Just like his work, travelling is another ‘drug’ that gives him energy and inspiration, as Doru states. “The more I travel, the more I want to do it. Every visited country has had a huge impact on me.” Until this moment, Doru managed to discover 49 countries and more than 200 cities from Europe and Asia. His personal top of countries is led by Georgia, Portugal and Sri Lanka. “The 50th country has to be very special. I hope it will be Peru, Colombia or India.”
About the hidden part of the iceberg
Doru could tell from his personal experience how harsh the public opinion could be in regard to people that don’t want to take the ordinary way and how inefficient the educational system in the Republic of Moldova became. Only few know about the challenges Doru had in his effort to combine university, job, travelling, sports and volunteering activity.
Only few know that our protagonist was forced to confront the traditionalist views of the Moldovan university system. “I had a conflict situation with the university where I was doing my bachelor’s degree and, for 8 years, I have been investing my effort in graduating without giving up on our poor education system.” He also had to confront some of the most trivial stigmata of the Moldovan society: <<A man has to make money. The rest is a waste of time.>> or <<Forbes? Did they pay you for it? How did it help?>>
Doru preferred to prioritize his own needs and aspirations. “My experience with formal education was not necessarily the most enjoyable, as I am not the person who accepts to waste time on things that do not add value.” He considers that young people have to combine studies with other activities in order to be successful. It can be opening own business, volunteering, participating in international exchange of studies and volunteer programs, doing internships, organizing projects, events, etc.

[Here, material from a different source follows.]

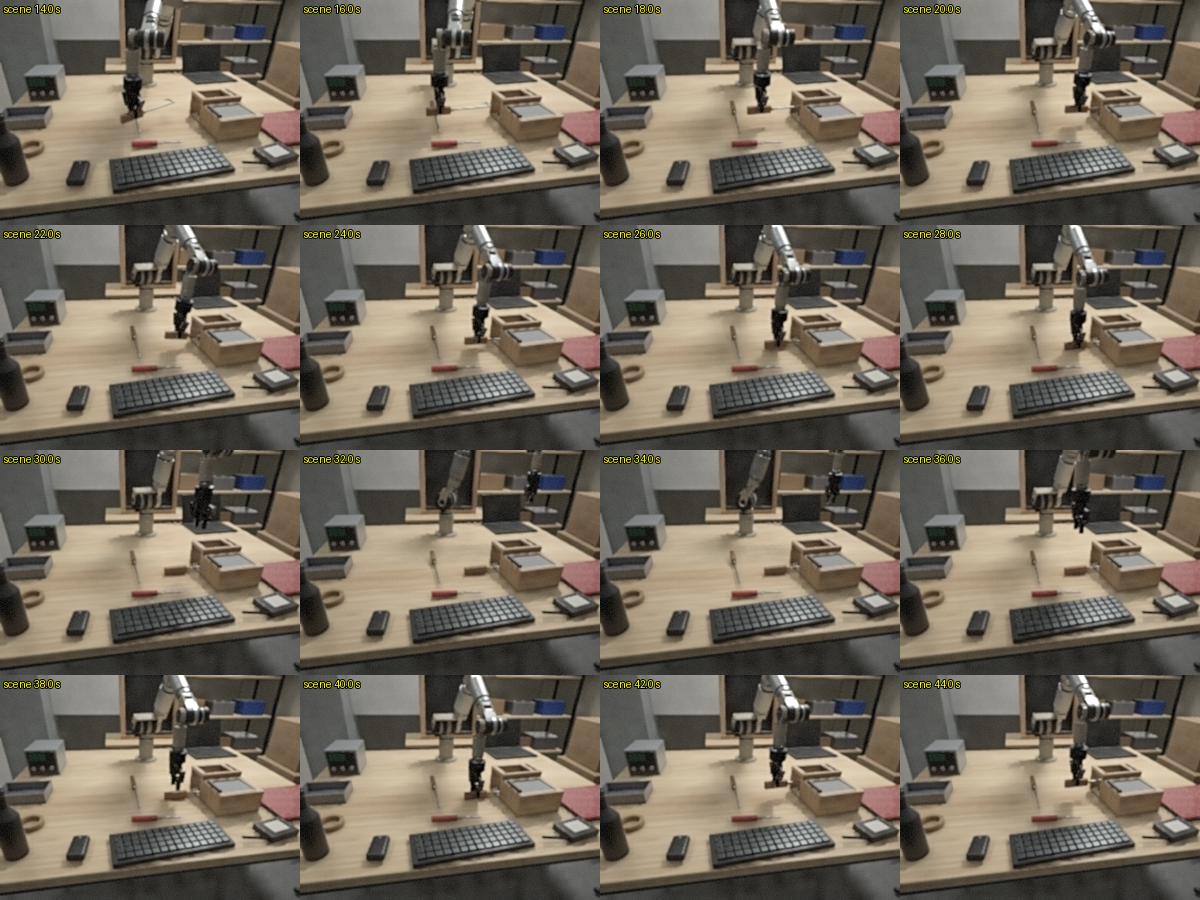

“University provides the theoretical basis. It represents only 20% of your employment portfolio, the remaining 80% comes from practical experience. Young people need education, but with no other experience besides, they will not be able to distinguish themselves on the labour market.”
Doru declares himself a happy and a fulfilled person and, at the same time, he thinks there is still room for improvement: “That motivates me to never stop.” He says that the key to the balance between personal and professional life is efficient communication. The rest can be managed through patience and hard work.